The aeroplanes involved are non-commercial. They use afterburner jets. In the 1970s, the US National Aeronautical and Space Administration (NASA) tested the possibility of deliberately creating condensation trails with JP-4 jet fuel and no chemical additives. The author wrote:


‘The Sabreliner aircraft has twin jet engines each capable of consuming 1200 lb hr-1 of fuel. In the contrail experiments we used an engine setting which gave total fuel consumption rate of 1500 lb hr-1 and an indicated airspeed of 180 kt. Partial approach flaps were applied to jeep the aircraft level at this slow speed’.4


In other words, the jet was flying slowly in order to burn more fuel and generate more heat. The purpose is to raise the relative humidity levels to make the air conducive to contrail formation and persistence.


Scholars understood that adding chemicals to afterburners would give water vapour a substance to adhere to and thus persist in atmospheres where contrails cannot usually persist, unlike the above study, which chose an area known for contrail persistence, i.e. a mountainous region.

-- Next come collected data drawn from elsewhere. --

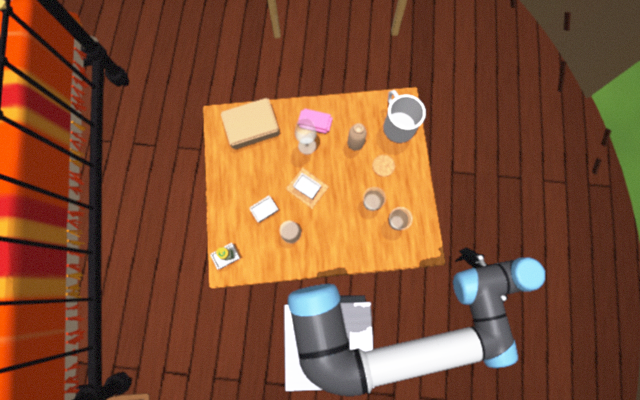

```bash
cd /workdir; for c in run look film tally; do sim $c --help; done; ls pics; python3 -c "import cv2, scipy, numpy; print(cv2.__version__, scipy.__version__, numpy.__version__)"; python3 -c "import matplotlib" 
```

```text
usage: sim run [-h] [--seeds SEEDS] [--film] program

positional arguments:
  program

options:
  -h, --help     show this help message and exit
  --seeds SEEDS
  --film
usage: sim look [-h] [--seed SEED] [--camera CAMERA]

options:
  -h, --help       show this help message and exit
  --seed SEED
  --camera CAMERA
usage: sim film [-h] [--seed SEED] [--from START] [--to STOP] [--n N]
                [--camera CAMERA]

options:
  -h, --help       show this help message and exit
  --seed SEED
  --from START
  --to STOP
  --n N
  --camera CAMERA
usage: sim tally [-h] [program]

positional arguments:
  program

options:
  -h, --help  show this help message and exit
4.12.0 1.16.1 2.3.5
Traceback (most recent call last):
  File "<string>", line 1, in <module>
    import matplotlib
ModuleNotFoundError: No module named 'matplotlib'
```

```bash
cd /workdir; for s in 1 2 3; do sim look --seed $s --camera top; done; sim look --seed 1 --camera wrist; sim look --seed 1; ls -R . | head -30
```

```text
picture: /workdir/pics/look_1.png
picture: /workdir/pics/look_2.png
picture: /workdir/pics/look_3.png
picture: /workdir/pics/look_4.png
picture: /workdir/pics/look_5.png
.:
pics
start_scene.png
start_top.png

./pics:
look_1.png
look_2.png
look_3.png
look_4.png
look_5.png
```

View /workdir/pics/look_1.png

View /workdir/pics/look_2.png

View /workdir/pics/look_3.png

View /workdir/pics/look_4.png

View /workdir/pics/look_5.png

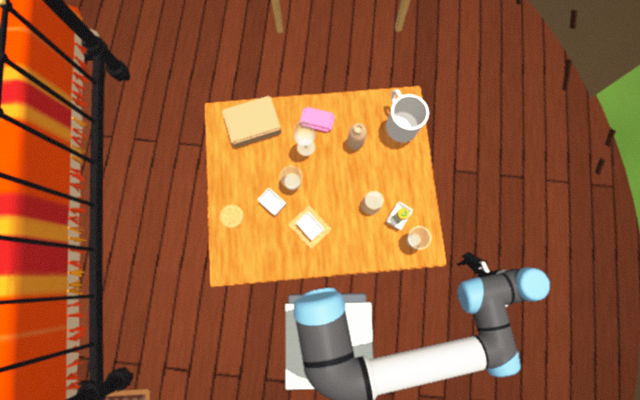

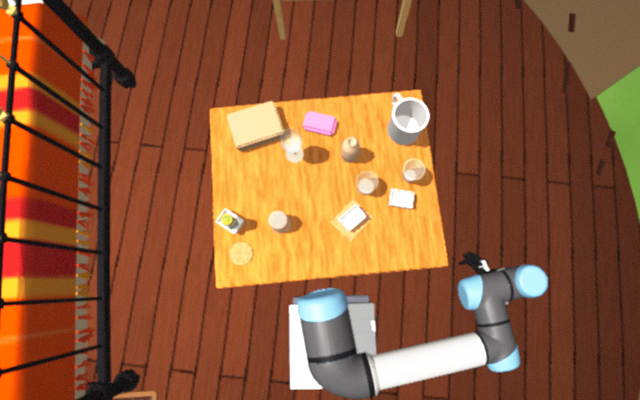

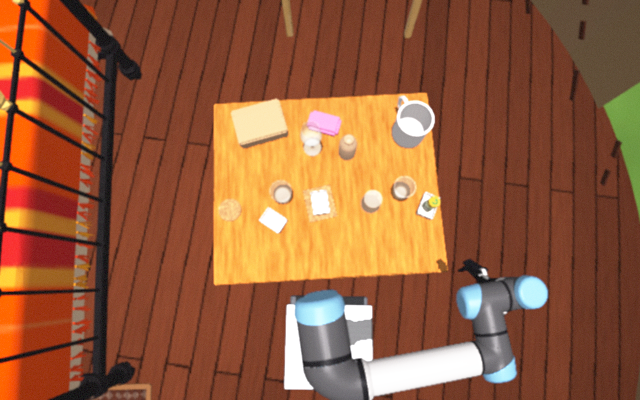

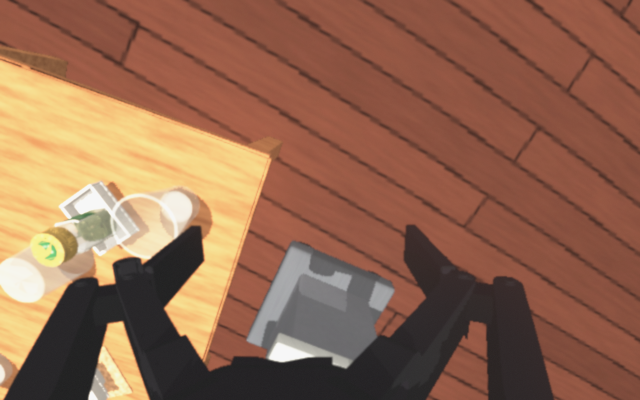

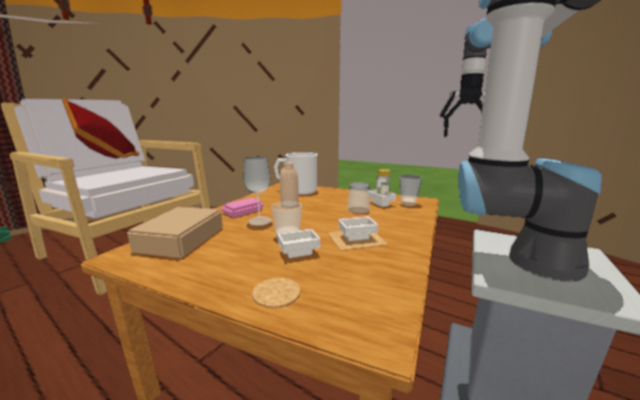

NASA filed a patent in 1973 for


‘a liquid fuel, in which barium salts are dissolved, and a high energy oxidizer which spontaneously ignites the fuel on contact. The barium release is accomplished by impinging fuel and oxidizer jets in an open-ended combustion [sic] chamber which expels the reaction product gases or plasma and which includes the desired barium neutral atoms (Ba°) and barium ions (Ba+) as individual species’.5




It would be used in the upper atmosphere in order to detect electromagnetic radiation.


Others combined the idea of heat-generation, which could be attained by afterburners, and chemical additives. ‘An afterburner is in effect a ram jet added to a turbine jet engine’, write Gray et al. in a 1974 academic study for the University of Colorado.


‘[we could use] existing afterburner equipped jet engines with relatively simple modifications … Use of afterburner type jet engines to generate carbon directly. This alternative was considered by far the cheapest, most effective, most convenient, and safest alternative … An ideal aircraft would be a B-52 with its 8 afterburner engines, 4 of which could be modified. Some re-piping of the fuel tanks would also be required. During take off all engines would be used in the normal manner. In the air 4 engines would be switched to carbon production … We have concluded that by slightly modifying readily available jet engines carbon dust particles could be produced and dispersed into the air at a rate of 20-30,000 pounds per hour per engine’.6



Gray et al.’s illustration of where carbon would be stored before being vaporized by afterburners.



People often film and photograph unmarked jets releasing black trails.


Gray et al. proposed using carbon black dust. Others have proposed using sulphur dioxide, sea salt, and aluminium.


In 2010, The Regulation of Geoengineering was published by the British government. Minister of State for Climate Change, Joan Ruddock, revealed that ‘there has been work on low level cloud development, which … has some Government funding’.7




In the previous years, scholars and engineers proposed methods for cirrus-cloud creation. John C.D. Nissen is quoted here as mentioning two of three geoengineering techniques in a proposal to the UK government preceding its ‘low level cloud devleopment’: ‘main candidates include: 1) creating stratospheric clouds – using precursor injection to generate aerosols; 2) creating contrails – using an additive to aircraft fuel’. Another submission from chartered engineer John Gorman, says: ‘it would be nice to investigate the possibilities of injecting the fuel/additive mixture into an afterburner’, referring to silica.8



Illustration from a BBC report on proposed geoengineering depicting a plane spraying.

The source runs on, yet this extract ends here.